Linebacker Joey Porter storms out for pregame introductions during Saturday's preseason opener.
FLAGSTAFF – Pride isn't to be underestimated.
The paychecks to play football certainly aren't small, and for that Joey Porter is thankful. The quest to win isn't a small matter either; the veteran linebacker remembers that feeling he had in Detroit in early 2007 when he won a Super Bowl with the Steelers and the memory can drive a man.
Pride, though, is what energizes Porter, what keeps him motivated in his 12th NFL season. It's what has brought him to Arizona, anxious to show he shouldn't have been unceremoniously dumped by the Dolphins in the offseason.
"Pride is about my legacy," Porter said. "I don't want to be a player that, when it is all done, they are like, 'You know, he was good for the first 10 or 12 years and then he just fell off.'
"When I leave the game, I want it to be on my terms. Where I don't think I can play at the high level, so I decide to shut it down. Not where they decide I don't have it no more and they cut me. Every day I come out here, pride plays a big role, because pride won't allow me to play mediocre."
Porter is a Cardinal because he was needed. He was needed by a coaching staff that was looking for a dynamic outside pass rusher, something missing in recent seasons. He was needed by defensive veterans like Darnell Dockett and Adrian Wilson who were stinging after cohorts Karlos Dansby and Antrel Rolle skipped town in free agency. He was needed by a transitioning roster that could use Porter's simmering intensity and penchant for saying things without holding back.
Porter needed the Cardinals too. He needed to be reunited with coaches and players he had once been with in Pittsburgh that understood how he operated. And he needed to be needed, to have a team embrace him as a key component one more time.
At 33, Porter knows he doesn't have a lot of seasons left. He just wants a little time to show this season isn't his expiration date.
He had a career-high 17.5 sacks two years ago, and even last year – when he fell out of favor with the Dolphins – he had nine sacks, which would have led the Cardinals. With youth behind him (Cody Brown, the injured O'Brien Schofield), the Cards would like Porter to be able to bridge the gap for a couple of seasons until their draft picks are ready.

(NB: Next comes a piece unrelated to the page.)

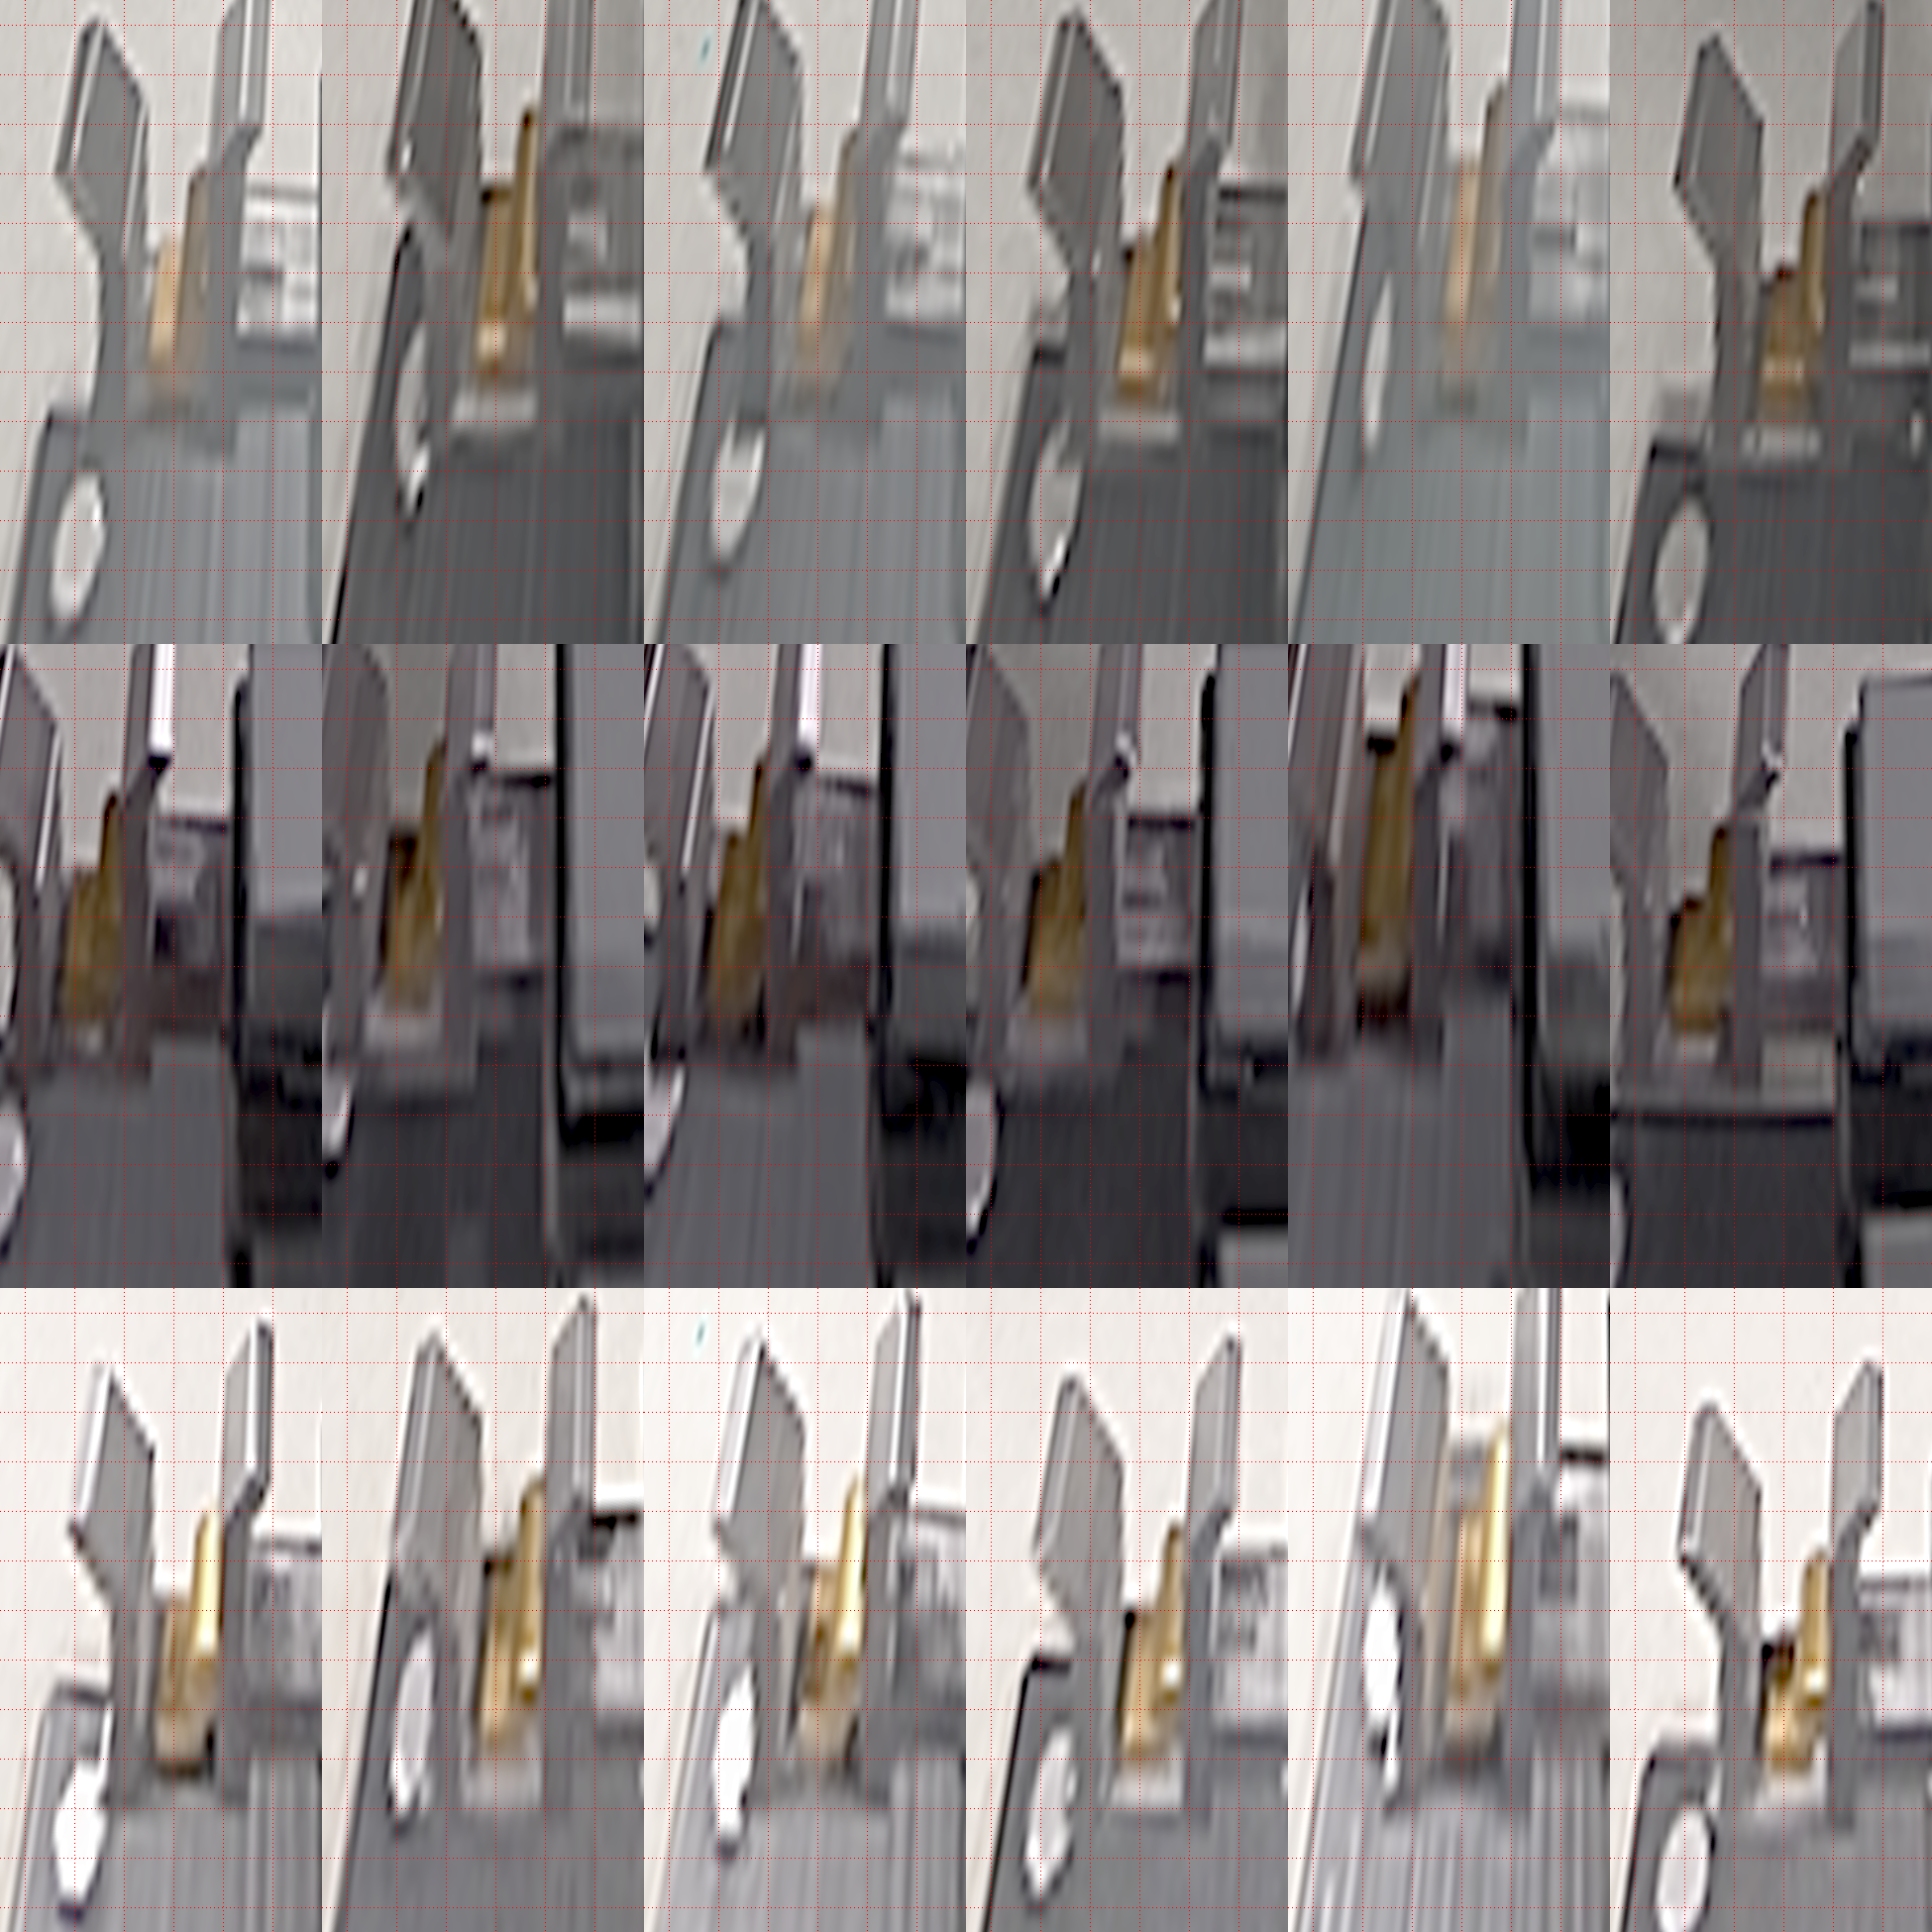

"There are a lot of things he brings to the table besides just sacks," coach Ken Whisenhunt said. "Joey wants sacks, and there is no question about that, and I want Joey to have sacks. But I think that won't be the determining factor in how we measure him in the season. Sometimes he is going to have to take on the pulling guard and force the run back inside. He'll have to contribute to our scheme, maybe picking for Calais Campbell or Darnell Dockett on a stunt.
"But to be clear, I do want him to have as many sacks as possible."
Porter is also the guy who bellowed at Brown at a practice earlier in camp, angry Brown let tight end Stephen Spach grab his face mask without enough retaliation. Aside from his production, he meshes well with Dockett and Wilson to bring an edge to the defense.
Whisenhunt also knows Porter well enough to want Porter to become the role model for the young players that will eventually replace him.
"You can tell Joey loves to play the game of football and he loves his teammates," rookie linebacker Daryl Washington said. "Just a great guy in the locker room, a great guy to look up to, a great personality. He is one of those motivators, gets you ready even for a practice."
That's why Porter wanted to come to Arizona. There was a trust the Cardinals wanted him to be the player he always was, the player who starred in Pittsburgh (and was crushed when the Steelers didn't bring him back in 2007).
Porter went through two coaches in three years in Miami, and while he was a Pro Bowler in 2008, his playing time dwindled last season.
"I guess how I play, how vocal I am in the locker room, with what the coaches wanted me to do, Miami's mindset was, 'We don't really want a strong personality in the locker room,' " Porter said. "I don't know if they didn't think I was leading them in the right direction or whatever the case may be, but they cut me, and I was fine with that because it was clear I wasn't one of their guys.
"(The Cardinals) knew I'd be one of the best teammates you could have, no matter the picture painted of me with other teams. It didn't matter to Whiz because he knew the real me."
Fellow linebacker and close friend Clark Haggans said Porter "embraces" the questions swirling around him. Porter insists he'd step aside if one of the younger players beats him out, although he doesn't think that'll happen. Not yet.
He's too proud to allow that to play out.
"You read the papers and the web sites and they all say the question everyone wants to know is, 'Does he still have it?' " Porter said. "My key thing is, I don't know when I lost it. That's another year I have to prove it -- to them, to the coaching staff, to the fans of Arizona and most of all, myself."